Office of the Attorney General - State of Texas
July 10, 2001
Dear Mr. Sudderth:
Unless a particular county officer is specifically authorized to do so by law, only a county commissioners court may enter a contract that binds the use of county funds. See Anderson v. Wood, 152 S.W.2d 1084, 1085 (Tex. 1941). Your predecessor in office leased a postal-meter system for fifty-one months,(1) and you indicate that the lease payments are made from county funds.(2) With fourteen months left on the lease, you wish to terminate the lease and stop making lease payments, and you ask whether you are bound by this long-term lease. See Request Letter, note 1, at 1. You are not bound by the lease; your predecessor in office had no authority to enter into a contract purporting to bind the expenditure of county funds.

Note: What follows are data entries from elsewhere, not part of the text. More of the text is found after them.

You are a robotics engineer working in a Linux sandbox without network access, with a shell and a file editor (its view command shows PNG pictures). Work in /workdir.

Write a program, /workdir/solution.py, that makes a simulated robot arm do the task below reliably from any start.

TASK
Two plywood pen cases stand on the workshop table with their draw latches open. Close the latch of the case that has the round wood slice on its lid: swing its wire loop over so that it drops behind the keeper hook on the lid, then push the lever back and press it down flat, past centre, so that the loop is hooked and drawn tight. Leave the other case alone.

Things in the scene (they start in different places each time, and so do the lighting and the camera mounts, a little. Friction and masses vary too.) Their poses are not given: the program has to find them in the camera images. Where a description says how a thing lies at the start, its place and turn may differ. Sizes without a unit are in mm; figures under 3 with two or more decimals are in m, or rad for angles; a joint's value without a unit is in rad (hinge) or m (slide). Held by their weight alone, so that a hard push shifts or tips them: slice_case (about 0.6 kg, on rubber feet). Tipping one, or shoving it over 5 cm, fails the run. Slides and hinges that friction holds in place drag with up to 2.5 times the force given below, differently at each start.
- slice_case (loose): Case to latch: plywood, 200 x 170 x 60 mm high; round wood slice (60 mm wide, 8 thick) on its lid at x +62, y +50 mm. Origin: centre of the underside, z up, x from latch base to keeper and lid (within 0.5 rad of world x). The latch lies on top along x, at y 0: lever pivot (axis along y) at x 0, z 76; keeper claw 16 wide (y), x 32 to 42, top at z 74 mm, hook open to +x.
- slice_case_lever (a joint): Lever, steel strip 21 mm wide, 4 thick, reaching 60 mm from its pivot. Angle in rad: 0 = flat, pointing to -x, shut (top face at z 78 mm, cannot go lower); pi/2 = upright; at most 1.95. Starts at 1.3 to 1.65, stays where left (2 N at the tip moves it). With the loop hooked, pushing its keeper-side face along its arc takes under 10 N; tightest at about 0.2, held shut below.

Additionally, because the multiyear form contract your predecessor signed neither provides for levying and collecting a tax to pay the interest and to create a sinking fund nor permits the county to terminate the contract at the end of each year, it creates an unconstitutional debt. See Tex. Const. art. XI, § 7; Contract attached to Request Letter, supra note 1, at 1. Under article XI, section 7 of the Texas Constitution, a multiyear contract requiring expenditures of county funds that is not accompanied by the levy and collection of designated taxes must allow the county to terminate the contract at the end of each year. See Tex. Const. art. XI, § 7 (prohibiting county generally from incurring debt); City of Bonham v. S.W. Sanitation, Inc., 871 S.W.2d 765, 768 (Tex. App.-Texarkana 1994, writ denied) (defining "debt" and indicating that multiyear contract that provides right to terminate at the end of each year does not create debt).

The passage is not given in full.